US Leadership: | Charles Duelfer

US Leadership:

Informal conversations with foreign friends and allies usually turn to the question of the coming 2024 election. Our friends and allies have a stake in the direction and constancy of the United States. I deeply value allies and would like to assure them that America will remain a stalwart partner with shared values and interests. However, I also value candor and looking at the prospects for the next election can result in a dubious shrug…at best. But there is one pathway ahead.

I recall a period of turmoil in America when things were also divided…arguably worse than today. In 1968 there were: assassinations (Martin Luther King and Robert F. Kennedy); race riots in cities; college campuses were in turmoil; the violent Chicago Democratic National Convention; 550,000 US troops in Viet Nam, the Tet Offensive, Khe Sanh, My Lai massacre; the Cold War with the Soviet Union was going full blast and nuclear war was not a remote contingency (a B-52 bomber with 4 nuclear weapons crashed in Greenland among other accidents). And it was a presidential election year.

On March 31, after the early primary in New Hampshire, President Lyndon Baines Johnson surprised Americans by announcing at the end of a speech largely about the Viet Nam war that “Accordingly, I shall not seek, and I will not accept, the nomination of my party for another term as your President.” (the segment leading up to this line is worth reviewing as it parallels the current social landscape in America…see below.)

It strikes me that President Biden is also a man who could make a similar decision for similar reasons. One complexity would be the selection of successor candidate. Johnson left it to Hubert Humphrey and Richard Nixon won. Trump is no Nixon. And Harris is no Humphrey. Still, this is a possible scenario that is not fantasy and provides some cause for an outcome that is less disruptive to those who link their fates to America–including its citizens.

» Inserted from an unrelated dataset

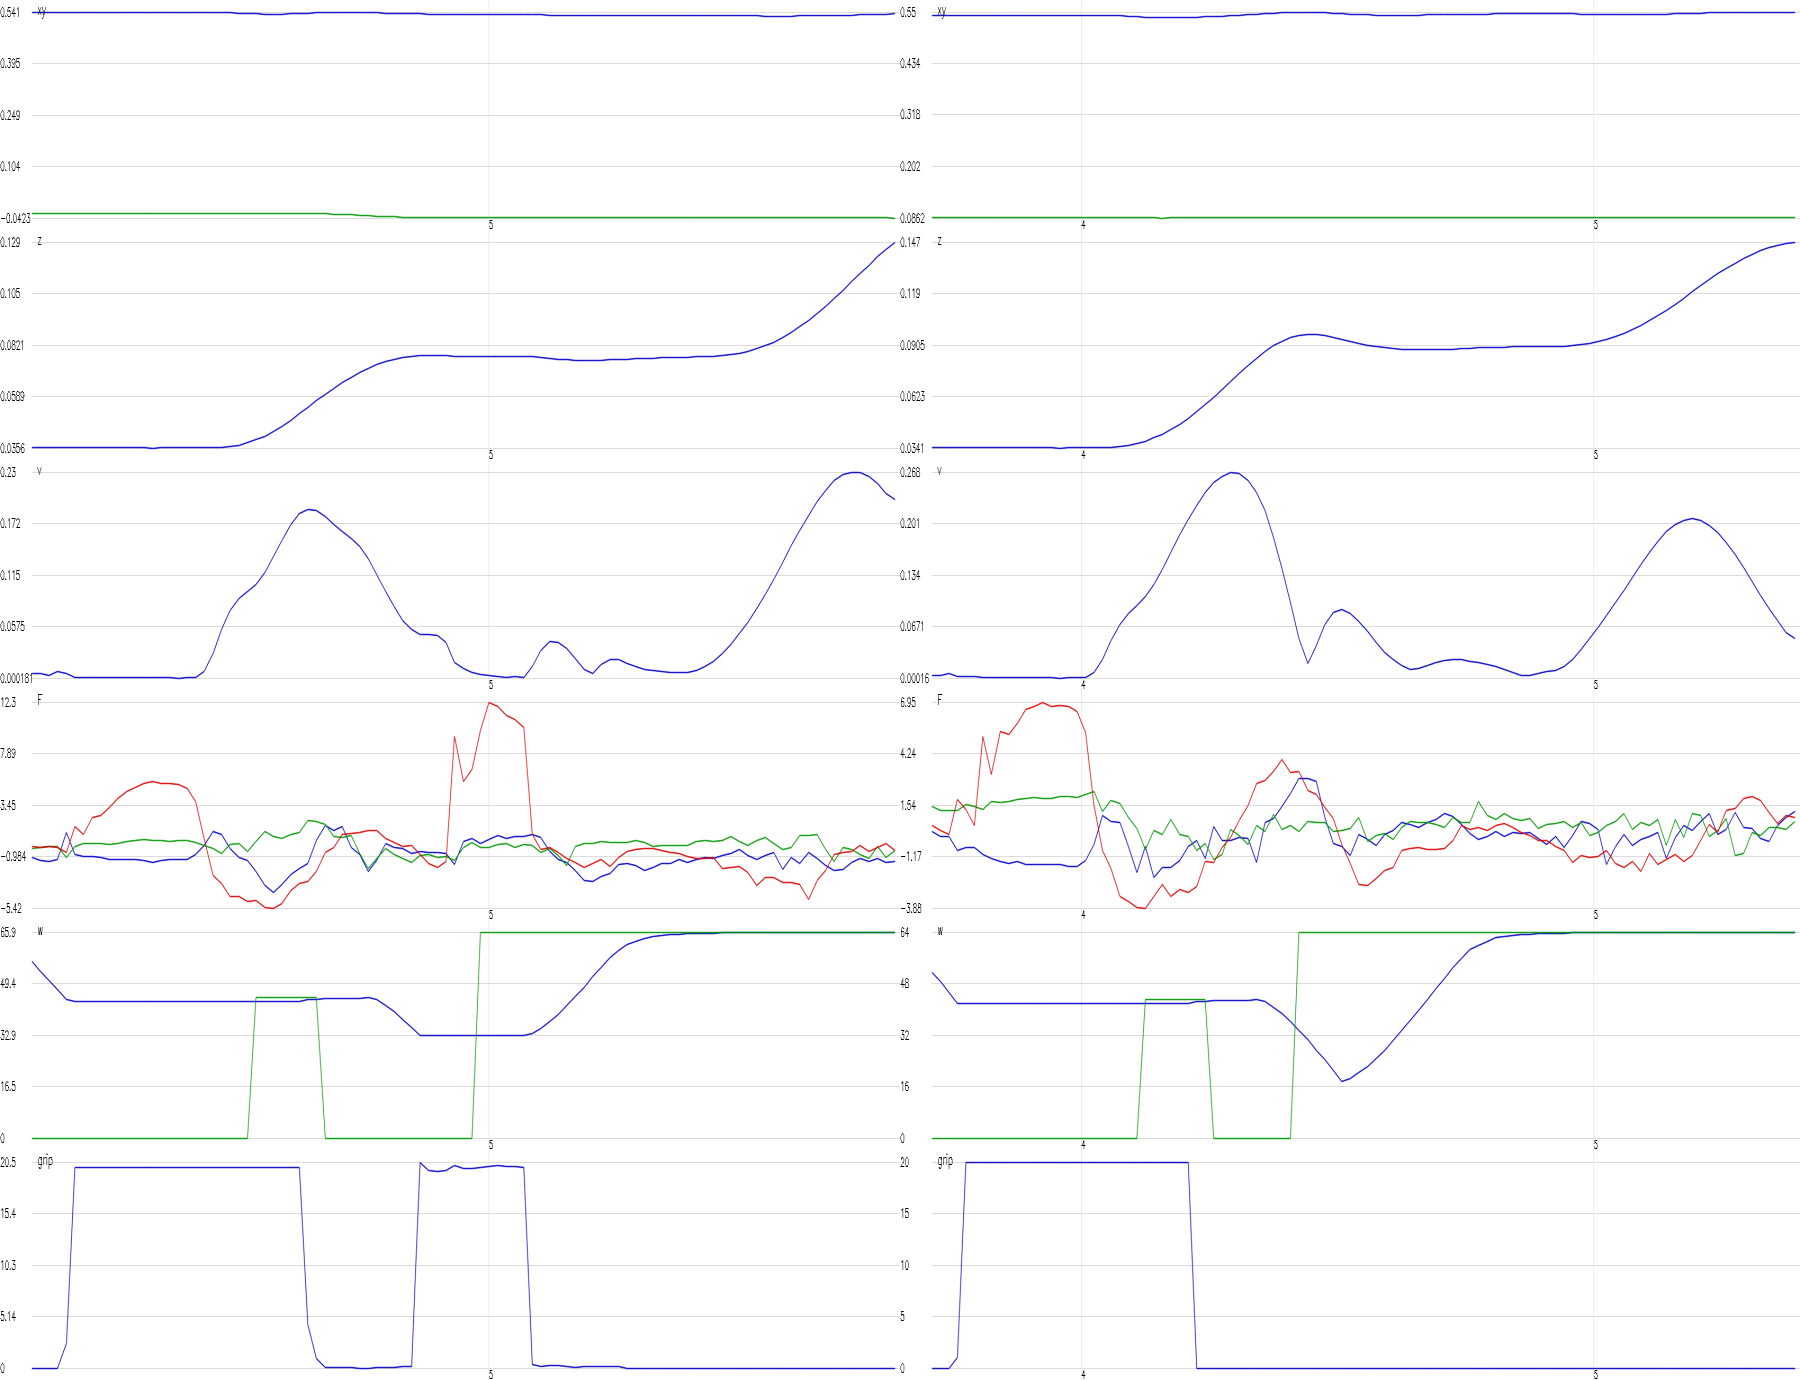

Note: From Johnson speech of 31 March 1968

“There is division in the American house now. There is divisiveness among us all tonight. And holding the trust that is mine, as President of all the people, I cannot disregard the peril to the progress of the American people and the hope and the prospect of peace for all peoples.

So, I would ask all Americans, whatever their personal interests or concern, to guard against divisiveness and all its ugly consequences.

Fifty-two months and 10 days ago, in a moment of tragedy and trauma, the duties of this office fell upon me. I asked then for your help and God’s, that we might continue America on its course, binding up our wounds, healing our history, moving forward in new unity, to clear the American agenda and to keep the American commitment for all of our people.

United we have kept that commitment. United we have enlarged that commitment.

Through all time to come, I think America will be a stronger nation, a more just society, and a land of greater opportunity and fulfillment because of what we have all done together in these years of unparalleled achievement.

Our reward will come in the life of freedom, peace, and hope that our children will enjoy through ages ahead.

What we won when all of our people united just must not now be lost in suspicion, distrust, selfishness, and politics among any of our people.

Believing this as I do, I have concluded that I should not permit the Presidency to become involved in the partisan divisions that are developing in this political year.

With America’s sons in the fields far away, with America’s future under challenge right here at home, with our hopes and the world’s hopes for peace in the balance every day, I do not believe that I should devote an hour or a day of my time to any personal partisan causes or to any duties other than the awesome duties of this office–the Presidency of your country.

Accordingly, I shall not seek, and I will not accept, the nomination of my party for another term as your President.”